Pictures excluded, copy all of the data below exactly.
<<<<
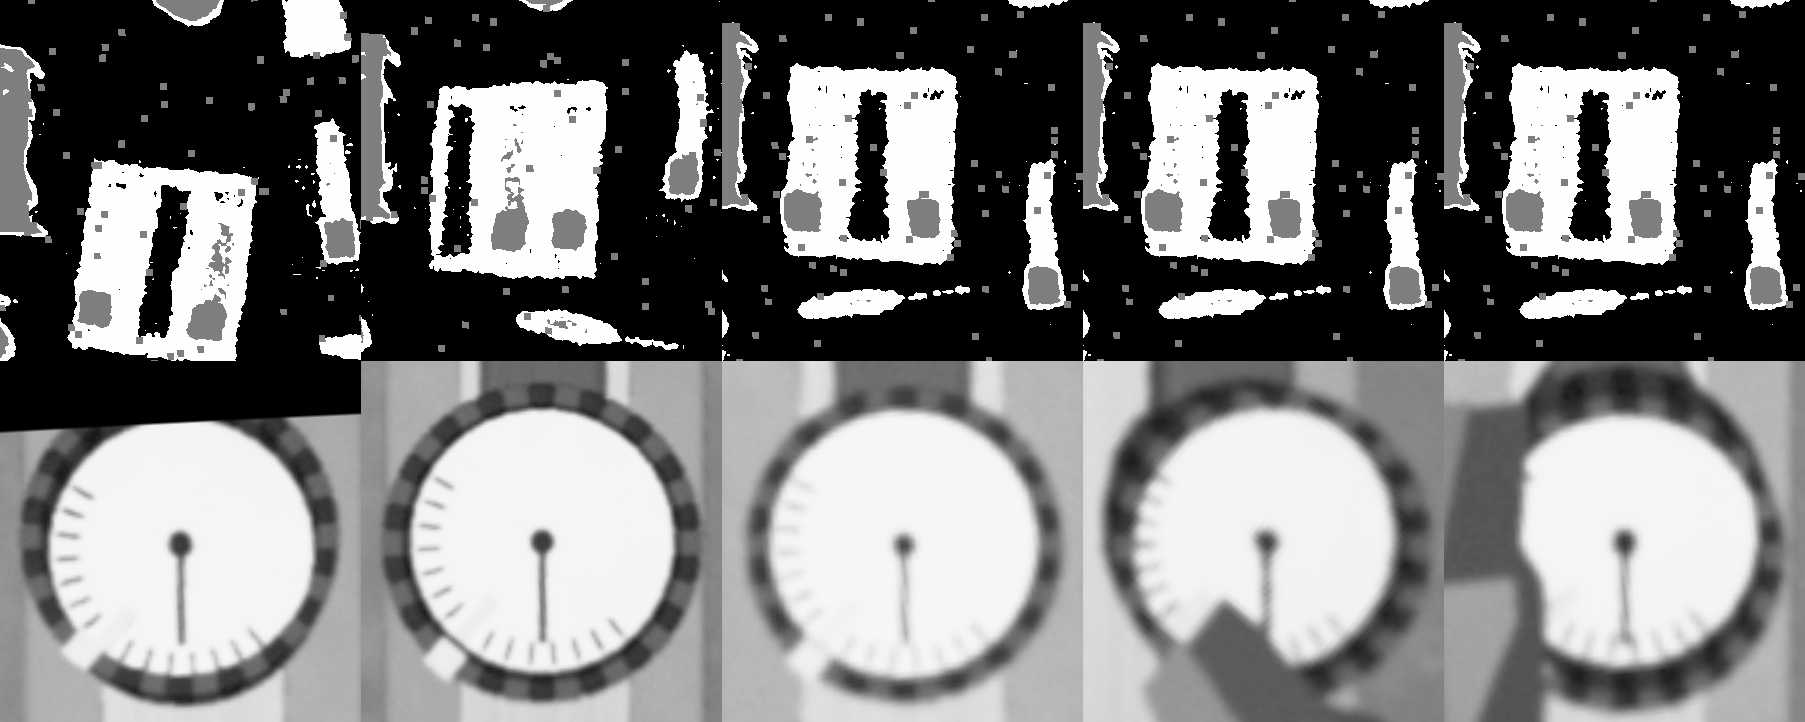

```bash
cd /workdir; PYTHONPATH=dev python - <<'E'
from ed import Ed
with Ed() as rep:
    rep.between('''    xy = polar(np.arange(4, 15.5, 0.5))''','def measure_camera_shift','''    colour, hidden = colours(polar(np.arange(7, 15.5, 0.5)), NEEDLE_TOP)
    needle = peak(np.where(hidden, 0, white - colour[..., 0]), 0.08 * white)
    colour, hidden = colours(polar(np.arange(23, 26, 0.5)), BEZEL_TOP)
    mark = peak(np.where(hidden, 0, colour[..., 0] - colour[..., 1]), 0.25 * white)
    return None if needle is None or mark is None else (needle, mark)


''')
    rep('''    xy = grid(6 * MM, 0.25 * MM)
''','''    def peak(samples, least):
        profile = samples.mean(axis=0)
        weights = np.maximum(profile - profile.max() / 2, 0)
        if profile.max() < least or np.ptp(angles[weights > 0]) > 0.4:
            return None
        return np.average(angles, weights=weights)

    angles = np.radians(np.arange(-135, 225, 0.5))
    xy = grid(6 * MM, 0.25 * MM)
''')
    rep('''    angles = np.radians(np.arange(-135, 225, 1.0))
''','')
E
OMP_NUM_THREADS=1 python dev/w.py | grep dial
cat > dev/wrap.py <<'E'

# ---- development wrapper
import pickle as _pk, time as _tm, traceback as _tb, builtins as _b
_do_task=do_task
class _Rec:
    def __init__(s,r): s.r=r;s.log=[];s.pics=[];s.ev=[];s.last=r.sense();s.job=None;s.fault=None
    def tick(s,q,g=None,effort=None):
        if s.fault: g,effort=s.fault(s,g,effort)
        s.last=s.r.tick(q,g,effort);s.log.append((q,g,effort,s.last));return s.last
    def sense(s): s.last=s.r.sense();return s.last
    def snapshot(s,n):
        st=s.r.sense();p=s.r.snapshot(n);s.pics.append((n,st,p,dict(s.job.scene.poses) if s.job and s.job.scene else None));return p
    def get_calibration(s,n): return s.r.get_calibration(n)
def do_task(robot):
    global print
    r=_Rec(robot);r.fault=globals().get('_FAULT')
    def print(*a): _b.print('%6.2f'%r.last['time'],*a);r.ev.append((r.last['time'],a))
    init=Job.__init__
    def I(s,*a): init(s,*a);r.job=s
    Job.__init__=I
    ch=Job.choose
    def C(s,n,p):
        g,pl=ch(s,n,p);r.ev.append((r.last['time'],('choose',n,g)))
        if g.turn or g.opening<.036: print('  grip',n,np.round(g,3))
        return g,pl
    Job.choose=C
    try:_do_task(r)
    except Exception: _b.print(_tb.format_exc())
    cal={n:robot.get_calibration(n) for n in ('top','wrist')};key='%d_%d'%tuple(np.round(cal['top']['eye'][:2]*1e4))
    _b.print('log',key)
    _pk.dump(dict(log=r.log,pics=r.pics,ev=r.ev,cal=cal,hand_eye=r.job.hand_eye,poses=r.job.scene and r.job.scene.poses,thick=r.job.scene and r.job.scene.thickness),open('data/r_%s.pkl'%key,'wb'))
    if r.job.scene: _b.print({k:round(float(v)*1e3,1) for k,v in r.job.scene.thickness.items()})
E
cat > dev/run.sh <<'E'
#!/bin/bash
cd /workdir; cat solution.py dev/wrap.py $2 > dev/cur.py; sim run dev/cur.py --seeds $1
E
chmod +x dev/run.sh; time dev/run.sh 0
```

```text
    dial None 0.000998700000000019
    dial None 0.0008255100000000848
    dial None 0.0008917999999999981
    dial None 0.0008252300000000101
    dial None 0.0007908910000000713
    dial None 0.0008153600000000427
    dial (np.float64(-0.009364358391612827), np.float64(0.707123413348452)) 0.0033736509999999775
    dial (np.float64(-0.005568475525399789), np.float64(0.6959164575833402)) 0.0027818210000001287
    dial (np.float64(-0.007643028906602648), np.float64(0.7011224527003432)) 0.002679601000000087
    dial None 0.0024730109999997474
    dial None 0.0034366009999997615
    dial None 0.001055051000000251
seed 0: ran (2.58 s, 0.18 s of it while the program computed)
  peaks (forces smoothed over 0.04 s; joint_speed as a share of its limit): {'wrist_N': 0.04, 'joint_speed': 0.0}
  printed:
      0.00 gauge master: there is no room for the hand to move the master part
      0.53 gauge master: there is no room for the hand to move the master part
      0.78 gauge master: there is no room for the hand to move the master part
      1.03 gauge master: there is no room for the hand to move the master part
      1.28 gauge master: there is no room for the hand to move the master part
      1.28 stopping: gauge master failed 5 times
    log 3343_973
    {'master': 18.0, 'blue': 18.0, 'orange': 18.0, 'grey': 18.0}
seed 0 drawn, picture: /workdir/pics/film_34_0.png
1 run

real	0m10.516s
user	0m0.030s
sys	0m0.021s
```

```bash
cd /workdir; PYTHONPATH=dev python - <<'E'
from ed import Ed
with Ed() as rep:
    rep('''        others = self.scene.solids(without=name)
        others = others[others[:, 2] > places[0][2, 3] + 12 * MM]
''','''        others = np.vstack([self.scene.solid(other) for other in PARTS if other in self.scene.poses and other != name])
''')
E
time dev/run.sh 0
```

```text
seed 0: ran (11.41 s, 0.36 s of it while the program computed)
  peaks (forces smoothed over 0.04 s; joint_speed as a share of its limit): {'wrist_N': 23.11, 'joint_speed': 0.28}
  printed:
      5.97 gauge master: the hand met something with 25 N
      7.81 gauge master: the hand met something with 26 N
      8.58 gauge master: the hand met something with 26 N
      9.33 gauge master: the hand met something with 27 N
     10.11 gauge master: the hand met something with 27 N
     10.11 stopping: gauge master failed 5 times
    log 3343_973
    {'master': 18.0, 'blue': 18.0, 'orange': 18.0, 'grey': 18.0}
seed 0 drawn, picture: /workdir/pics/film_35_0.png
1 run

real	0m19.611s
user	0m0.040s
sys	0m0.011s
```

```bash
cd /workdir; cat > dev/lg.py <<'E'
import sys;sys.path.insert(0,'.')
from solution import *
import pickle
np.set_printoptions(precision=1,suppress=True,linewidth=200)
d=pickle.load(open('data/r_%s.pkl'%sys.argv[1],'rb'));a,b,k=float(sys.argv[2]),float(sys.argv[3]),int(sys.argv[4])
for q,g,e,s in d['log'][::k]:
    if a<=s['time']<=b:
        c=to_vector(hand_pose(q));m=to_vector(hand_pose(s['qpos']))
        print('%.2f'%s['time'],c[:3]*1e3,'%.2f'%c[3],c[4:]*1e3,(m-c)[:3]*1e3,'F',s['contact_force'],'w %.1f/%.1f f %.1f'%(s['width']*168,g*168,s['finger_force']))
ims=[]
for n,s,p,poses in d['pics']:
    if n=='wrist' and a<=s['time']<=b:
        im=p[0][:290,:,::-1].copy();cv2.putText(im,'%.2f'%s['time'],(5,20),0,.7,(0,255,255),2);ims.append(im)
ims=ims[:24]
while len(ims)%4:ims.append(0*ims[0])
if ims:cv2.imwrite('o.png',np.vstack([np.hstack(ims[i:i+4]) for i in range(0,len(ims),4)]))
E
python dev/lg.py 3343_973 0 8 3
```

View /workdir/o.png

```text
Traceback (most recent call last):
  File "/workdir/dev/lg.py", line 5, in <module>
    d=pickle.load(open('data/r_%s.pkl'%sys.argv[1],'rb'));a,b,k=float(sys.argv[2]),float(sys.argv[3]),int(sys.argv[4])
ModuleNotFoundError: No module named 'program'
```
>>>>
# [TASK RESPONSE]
```bash
cd /workdir; PYTHONPATH=dev python - <<'E'
from ed import Ed
with Ed() as rep:
    rep.between('''    xy = polar(np.arange(4, 15.5, 0.5))''','def measure_camera_shift','''    colour, hidden = colours(polar(np.arange(7, 15.5, 0.5)), NEEDLE_TOP)
    needle = peak(np.where(hidden, 0, white - colour[..., 0]), 0.08 * white)
    colour, hidden = colours(polar(np.arange(23, 26, 0.5)), BEZEL_TOP)
    mark = peak(np.where(hidden, 0, colour[..., 0] - colour[..., 1]), 0.25 * white)
    return None if needle is None or mark is None else (needle, mark)


''')
    rep('''    xy = grid(6 * MM, 0.25 * MM)
''','''    def peak(samples, least):
        profile = samples.mean(axis=0)
        weights = np.maximum(profile - profile.max() / 2, 0)
        if profile.max() < least or np.ptp(angles[weights > 0]) > 0.4:
            return None
        return np.average(angles, weights=weights)

    angles = np.radians(np.arange(-135, 225, 0.5))
    xy = grid(6 * MM, 0.25 * MM)
''')
    rep('''    angles = np.radians(np.arange(-135, 225, 1.0))
''','')
E
OMP_NUM_THREADS=1 python dev/w.py | grep dial
cat > dev/wrap.py <<'E'

# ---- development wrapper
import pickle as _pk, time as _tm, traceback as _tb, builtins as _b
_do_task=do_task
class _Rec:
    def __init__(s,r): s.r=r;s.log=[];s.pics=[];s.ev=[];s.last=r.sense();s.job=None;s.fault=None
    def tick(s,q,g=None,effort=None):
        if s.fault: g,effort=s.fault(s,g,effort)
        s.last=s.r.tick(q,g,effort);s.log.append((q,g,effort,s.last));return s.last
    def sense(s): s.last=s.r.sense();return s.last
    def snapshot(s,n):
        st=s.r.sense();p=s.r.snapshot(n);s.pics.append((n,st,p,dict(s.job.scene.poses) if s.job and s.job.scene else None));return p
    def get_calibration(s,n): return s.r.get_calibration(n)
def do_task(robot):
    global print
    r=_Rec(robot);r.fault=globals().get('_FAULT')
    def print(*a): _b.print('%6.2f'%r.last['time'],*a);r.ev.append((r.last['time'],a))
    init=Job.__init__
    def I(s,*a): init(s,*a);r.job=s
    Job.__init__=I
    ch=Job.choose
    def C(s,n,p):
        g,pl=ch(s,n,p);r.ev.append((r.last['time'],('choose',n,g)))
        if g.turn or g.opening<.036: print('  grip',n,np.round(g,3))
        return g,pl
    Job.choose=C
    try:_do_task(r)
    except Exception: _b.print(_tb.format_exc())
    cal={n:robot.get_calibration(n) for n in ('top','wrist')};key='%d_%d'%tuple(np.round(cal['top']['eye'][:2]*1e4))
    _b.print('log',key)
    _pk.dump(dict(log=r.log,pics=r.pics,ev=r.ev,cal=cal,hand_eye=r.job.hand_eye,poses=r.job.scene and r.job.scene.poses,thick=r.job.scene and r.job.scene.thickness),open('data/r_%s.pkl'%key,'wb'))
    if r.job.scene: _b.print({k:round(float(v)*1e3,1) for k,v in r.job.scene.thickness.items()})
E
cat > dev/run.sh <<'E'
#!/bin/bash
cd /workdir; cat solution.py dev/wrap.py $2 > dev/cur.py; sim run dev/cur.py --seeds $1
E
chmod +x dev/run.sh; time dev/run.sh 0
```

```text
    dial None 0.000998700000000019
    dial None 0.0008255100000000848
    dial None 0.0008917999999999981
    dial None 0.0008252300000000101
    dial None 0.0007908910000000713
    dial None 0.0008153600000000427
    dial (np.float64(-0.009364358391612827), np.float64(0.707123413348452)) 0.0033736509999999775
    dial (np.float64(-0.005568475525399789), np.float64(0.6959164575833402)) 0.0027818210000001287
    dial (np.float64(-0.007643028906602648), np.float64(0.7011224527003432)) 0.002679601000000087
    dial None 0.0024730109999997474
    dial None 0.0034366009999997615
    dial None 0.001055051000000251
seed 0: ran (2.58 s, 0.18 s of it while the program computed)
  peaks (forces smoothed over 0.04 s; joint_speed as a share of its limit): {'wrist_N': 0.04, 'joint_speed': 0.0}
  printed:
      0.00 gauge master: there is no room for the hand to move the master part
      0.53 gauge master: there is no room for the hand to move the master part
      0.78 gauge master: there is no room for the hand to move the master part
      1.03 gauge master: there is no room for the hand to move the master part
      1.28 gauge master: there is no room for the hand to move the master part
      1.28 stopping: gauge master failed 5 times
    log 3343_973
    {'master': 18.0, 'blue': 18.0, 'orange': 18.0, 'grey': 18.0}
seed 0 drawn, picture: /workdir/pics/film_34_0.png
1 run

real	0m10.516s
user	0m0.030s
sys	0m0.021s
```

```bash
cd /workdir; PYTHONPATH=dev python - <<'E'
from ed import Ed
with Ed() as rep:
    rep('''        others = self.scene.solids(without=name)
        others = others[others[:, 2] > places[0][2, 3] + 12 * MM]
''','''        others = np.vstack([self.scene.solid(other) for other in PARTS if other in self.scene.poses and other != name])
''')
E
time dev/run.sh 0
```

```text
seed 0: ran (11.41 s, 0.36 s of it while the program computed)
  peaks (forces smoothed over 0.04 s; joint_speed as a share of its limit): {'wrist_N': 23.11, 'joint_speed': 0.28}
  printed:
      5.97 gauge master: the hand met something with 25 N
      7.81 gauge master: the hand met something with 26 N
      8.58 gauge master: the hand met something with 26 N
      9.33 gauge master: the hand met something with 27 N
     10.11 gauge master: the hand met something with 27 N
     10.11 stopping: gauge master failed 5 times
    log 3343_973
    {'master': 18.0, 'blue': 18.0, 'orange': 18.0, 'grey': 18.0}
seed 0 drawn, picture: /workdir/pics/film_35_0.png
1 run

real	0m19.611s
user	0m0.040s
sys	0m0.011s
```

```bash
cd /workdir; cat > dev/lg.py <<'E'
import sys;sys.path.insert(0,'.')
from solution import *
import pickle
np.set_printoptions(precision=1,suppress=True,linewidth=200)
d=pickle.load(open('data/r_%s.pkl'%sys.argv[1],'rb'));a,b,k=float(sys.argv[2]),float(sys.argv[3]),int(sys.argv[4])
for q,g,e,s in d['log'][::k]:
    if a<=s['time']<=b:
        c=to_vector(hand_pose(q));m=to_vector(hand_pose(s['qpos']))
        print('%.2f'%s['time'],c[:3]*1e3,'%.2f'%c[3],c[4:]*1e3,(m-c)[:3]*1e3,'F',s['contact_force'],'w %.1f/%.1f f %.1f'%(s['width']*168,g*168,s['finger_force']))
ims=[]
for n,s,p,poses in d['pics']:
    if n=='wrist' and a<=s['time']<=b:
        im=p[0][:290,:,::-1].copy();cv2.putText(im,'%.2f'%s['time'],(5,20),0,.7,(0,255,255),2);ims.append(im)
ims=ims[:24]
while len(ims)%4:ims.append(0*ims[0])
if ims:cv2.imwrite('o.png',np.vstack([np.hstack(ims[i:i+4]) for i in range(0,len(ims),4)]))
E
python dev/lg.py 3343_973 0 8 3
```

View /workdir/o.png

```text
Traceback (most recent call last):
  File "/workdir/dev/lg.py", line 5, in <module>
    d=pickle.load(open('data/r_%s.pkl'%sys.argv[1],'rb'));a,b,k=float(sys.argv[2]),float(sys.argv[3]),int(sys.argv[4])
ModuleNotFoundError: No module named 'program'
```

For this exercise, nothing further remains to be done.